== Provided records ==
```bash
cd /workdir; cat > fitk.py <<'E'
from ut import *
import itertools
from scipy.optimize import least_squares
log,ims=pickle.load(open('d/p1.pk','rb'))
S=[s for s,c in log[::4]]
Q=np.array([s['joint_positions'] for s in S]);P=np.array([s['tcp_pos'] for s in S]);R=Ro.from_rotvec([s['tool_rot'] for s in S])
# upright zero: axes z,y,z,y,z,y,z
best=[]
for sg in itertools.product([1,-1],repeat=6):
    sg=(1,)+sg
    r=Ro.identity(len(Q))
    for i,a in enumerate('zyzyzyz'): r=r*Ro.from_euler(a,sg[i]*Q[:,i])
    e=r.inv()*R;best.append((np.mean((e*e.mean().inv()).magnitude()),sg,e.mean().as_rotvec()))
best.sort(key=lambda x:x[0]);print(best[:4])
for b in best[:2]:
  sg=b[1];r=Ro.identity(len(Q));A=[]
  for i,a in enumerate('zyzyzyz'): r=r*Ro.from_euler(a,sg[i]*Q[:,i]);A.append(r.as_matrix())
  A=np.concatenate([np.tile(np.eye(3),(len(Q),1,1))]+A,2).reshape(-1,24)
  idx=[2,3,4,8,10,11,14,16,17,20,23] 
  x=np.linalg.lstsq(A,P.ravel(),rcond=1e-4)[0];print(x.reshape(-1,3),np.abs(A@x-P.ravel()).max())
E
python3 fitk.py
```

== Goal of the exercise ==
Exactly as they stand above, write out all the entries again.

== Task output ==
```bash
cd /workdir; cat > fitk.py <<'E'
from ut import *
import itertools
from scipy.optimize import least_squares
log,ims=pickle.load(open('d/p1.pk','rb'))
S=[s for s,c in log[::4]]
Q=np.array([s['joint_positions'] for s in S]);P=np.array([s['tcp_pos'] for s in S]);R=Ro.from_rotvec([s['tool_rot'] for s in S])
# upright zero: axes z,y,z,y,z,y,z
best=[]
for sg in itertools.product([1,-1],repeat=6):
    sg=(1,)+sg
    r=Ro.identity(len(Q))
    for i,a in enumerate('zyzyzyz'): r=r*Ro.from_euler(a,sg[i]*Q[:,i])
    e=r.inv()*R;best.append((np.mean((e*e.mean().inv()).magnitude()),sg,e.mean().as_rotvec()))
best.sort(key=lambda x:x[0]);print(best[:4])
for b in best[:2]:
  sg=b[1];r=Ro.identity(len(Q));A=[]
  for i,a in enumerate('zyzyzyz'): r=r*Ro.from_euler(a,sg[i]*Q[:,i]);A.append(r.as_matrix())
  A=np.concatenate([np.tile(np.eye(3),(len(Q),1,1))]+A,2).reshape(-1,24)
  idx=[2,3,4,8,10,11,14,16,17,20,23] 
  x=np.linalg.lstsq(A,P.ravel(),rcond=1e-4)[0];print(x.reshape(-1,3),np.abs(A@x-P.ravel()).max())
E
python3 fitk.py
```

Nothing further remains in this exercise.